Pasażerowie metra przeżyli wczoraj chwile grozy. Chwilę po godz. 11 na stacjach Świętokrzyska i Centrum dało się wyczuć intensywny zapach gazu. Tysiąc osób musiały w pośpiechu opuścić perony podziemnej kolejki i pasaże handlowe. - Zdążyłyśmy otworzyć butik i usłyszałyśmy sygnał alarmowy. Od razu wybiegłyśmy do wyjścia - wspominają sprzedawczynie ze sklepu z bielizną na stacji Centrum. Kilkanaście minut później gaz pojawił się na stacji Ratusz-Arsenał, po kolejnej godzinie - na stacji Politechnika. Władze metra wyłączyły z ruchu siedem stacji, a pociągi kursowały między Kabatami a Wilanowską oraz z Młocin do Dworca Gdańskiego. W tym czasie strażacy sprawdzali tunele, badając powietrze specjalną aparaturą. Skontrolowano też plac budowy II linii. - Nasze urządzenia nie zarejestrowały obecności żadnej substancji - przyznaje kpt. Nikodem Kiełbowicz ze stołecznej straży pożarnej. Zarząd Transportu Miejskiego uruchomił komunikację zastępczą. Zdezorientowanym pasażerom puszczały jednak nerwy.

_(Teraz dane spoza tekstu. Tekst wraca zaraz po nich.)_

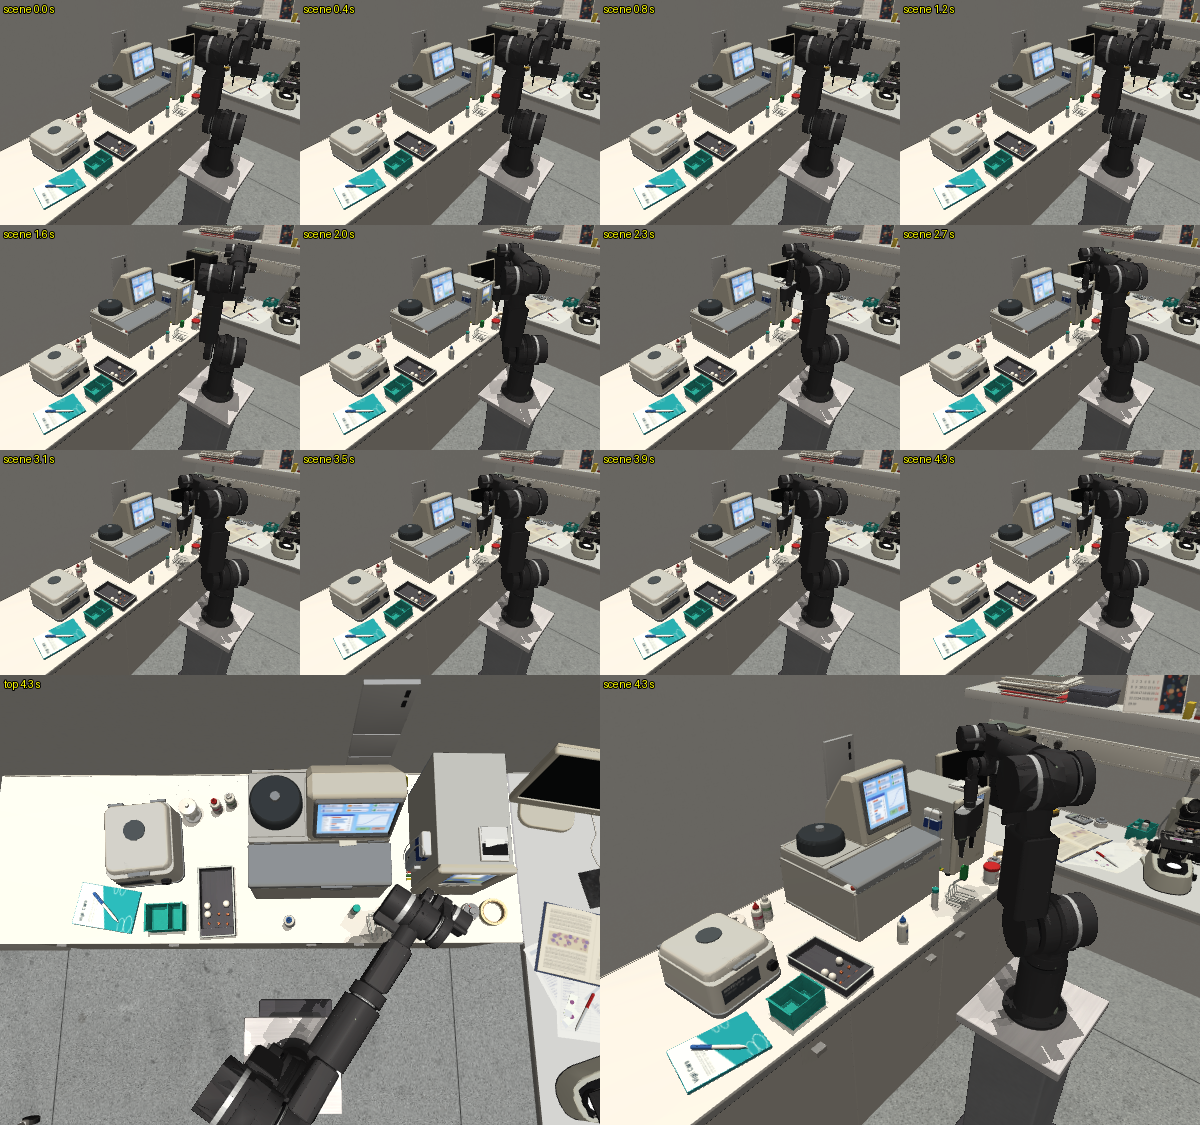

- Chciałem dojechać na Dworzec Gdański. Spóźnię się na pociąg. Nikt nie jest w stanie udzielić mi informacji, jak mam to teraz zrobić - denerwował się Stanisław Rusiński (61 l.). Metro, skierowane na objazdy tramwaje i autobusy zaczęły kursować normalnie po godz. 14. Dwie godziny później zgłoszenie o zapachu gazu ponownie zatrzymało pociągi. Tym razem na stacji Młociny. Nie było jednak potrzeby ewakuacji podróżnych. I znów niczego nie wykryto.

Zobacz: Warszawa. Załatają dziury w parku Skaryszewskim

Władze miasta wykluczyły awarię lub wypadek. - Podejrzewamy, że był to chuligański wybryk. Ktoś musiał celowo rozpylić jakąś substancję - wyjaśnia Bartosz Milczarczyk (34 l.), rzecznik Ratusza. Policja zabezpieczyła monitoring z metra. Sprawdzenie nagrań niestety potrwa. - Mamy do przeanalizowania zapis z kilkudziesięciu kamer. Jeśli potwierdzimy, że było to celowe działanie, to sprawca będzie musiał zapłacić za przeprowadzoną akcję. To koszt sięgający setek tysięcy złotych - dodaje st. asp. Mariusz Mrozek (41 l.) z Komendy Stołecznej Policji.